The next generation of startup due diligence is unlikely to focus solely on growth metrics and valuation. Increasingly, investors and corporate partners will examine governance quality, cybersecurity maturity, data protection practices, intellectual property ownership, AI governance controls and operational discipline. 

The startups that answer these questions early will appear more investable, more resilient and more trustworthy. 

This is why founders must stop treating legal work as an emergency response. 

Too often, startups engage lawyers only when something has already gone wrong after a founder dispute, a regulatory issue, a problematic investment agreement, customer conflict or even investor/funding engagement. By that stage, the company is no longer building proactively; it is trying to repair structural weaknesses under pressure. Legal infrastructure should not be viewed as a brake on innovation. It is part of what makes scaling sustainable. Just as technology companies increasingly embrace “privacy by design” and “security by design” principles in their innovation and operations, startups may now need to adopt a “legal by design” approach, embedding governance, compliance, ownership and risk management into the architecture of the business from the earliest stages of growth rather than treating legal intervention as a reactive exercise after scale has already introduced complexity.

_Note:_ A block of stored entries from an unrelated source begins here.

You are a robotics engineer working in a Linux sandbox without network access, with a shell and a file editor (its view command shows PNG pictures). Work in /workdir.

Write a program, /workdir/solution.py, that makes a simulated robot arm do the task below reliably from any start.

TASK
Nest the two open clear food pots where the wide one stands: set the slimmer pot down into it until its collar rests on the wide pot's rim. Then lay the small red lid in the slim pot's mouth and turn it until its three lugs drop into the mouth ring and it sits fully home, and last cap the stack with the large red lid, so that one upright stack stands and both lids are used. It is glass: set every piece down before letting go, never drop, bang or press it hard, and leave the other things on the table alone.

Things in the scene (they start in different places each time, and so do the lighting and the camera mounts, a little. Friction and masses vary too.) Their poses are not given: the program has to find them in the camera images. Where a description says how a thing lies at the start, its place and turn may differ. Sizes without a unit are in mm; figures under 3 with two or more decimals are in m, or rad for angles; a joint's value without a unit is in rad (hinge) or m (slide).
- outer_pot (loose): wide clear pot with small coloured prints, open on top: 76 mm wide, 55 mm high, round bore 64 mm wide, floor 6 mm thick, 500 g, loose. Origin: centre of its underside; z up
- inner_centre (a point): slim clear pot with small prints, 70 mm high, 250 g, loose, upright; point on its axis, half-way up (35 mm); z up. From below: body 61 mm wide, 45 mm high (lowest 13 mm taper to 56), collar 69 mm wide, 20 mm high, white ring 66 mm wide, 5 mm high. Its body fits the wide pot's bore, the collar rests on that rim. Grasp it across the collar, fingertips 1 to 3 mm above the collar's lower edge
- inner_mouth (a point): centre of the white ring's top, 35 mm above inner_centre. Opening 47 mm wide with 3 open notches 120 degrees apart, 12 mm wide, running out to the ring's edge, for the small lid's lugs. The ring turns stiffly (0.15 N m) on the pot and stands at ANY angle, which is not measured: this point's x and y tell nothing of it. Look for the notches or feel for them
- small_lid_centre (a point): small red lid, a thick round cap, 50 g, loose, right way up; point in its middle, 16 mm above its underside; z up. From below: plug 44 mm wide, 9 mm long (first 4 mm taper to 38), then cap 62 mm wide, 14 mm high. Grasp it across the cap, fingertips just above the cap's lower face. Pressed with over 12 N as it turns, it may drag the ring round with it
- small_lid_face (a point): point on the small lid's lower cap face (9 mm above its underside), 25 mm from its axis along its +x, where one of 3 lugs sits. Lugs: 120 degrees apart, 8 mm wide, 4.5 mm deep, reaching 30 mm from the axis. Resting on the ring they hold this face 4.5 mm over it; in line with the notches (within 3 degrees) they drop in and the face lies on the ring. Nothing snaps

In reality, this is the same approach large companies adopt in their operations, because addressing structural legal weaknesses early is significantly easier and less costly than attempting to correct them once the business has already grown.

A properly structured startup is easier to fund because ownership is clear. It is easier to partner with because contracts are enforceable. It is easier to defend because governance exists. It is easier to scale because risk is understood and managed early. 

This does not mean startups need excessive red tape at the idea stage. Founders should not spend their first year building policies instead of products. But there is a significant difference between strategic simplicity and unmanaged legal exposure. These legal and governance considerations should instead form part of a deliberate roadmap, with clear timelines, so that the business does not later find itself exposed at critical moments of growth, investment or regulatory scrutiny. 

Not every startup requires a full legal framework on day one, but every startup should understand which legal foundations become critical as scale, data, investment and operational demands increase. The objective is not perfection at inception, but intentional legal maturity as the business grows.

Some of the most valuable legal work in startups involves simple foundational disciplines: founder agreements, vesting structures, clean capitalisation tables, intellectual property ownership, employment documentation, data governance frameworks, proper commercial contracts, and scalable governance processes.

The scaling challenges of some Kenyan startups demonstrate that modern startup growth is no longer purely a technology challenge. It is simultaneously an operational, regulatory, governance and infrastructure challenge. As startups grow, legal architecture increasingly becomes part of business architecture. 

Ultimately, the future Kenyan unicorn may not necessarily be the startup that grows the fastest. It may be the startup whose structure can survive growth. 

Growth is often the goal. The greater challenge lies in ensuring a startup is structurally prepared for it when it arrives, rather than allowing legal debt to quietly accumulate beneath the surface as the business scales.

Solomon Karanja Meru is an Advocate of the High Court of Kenya and a Partner at Meru & Njagi Advocates. His practice spans litigation, technology law, AI and data governance, with a keen interest in innovation, cybersecurity and the evolving startup ecosystem.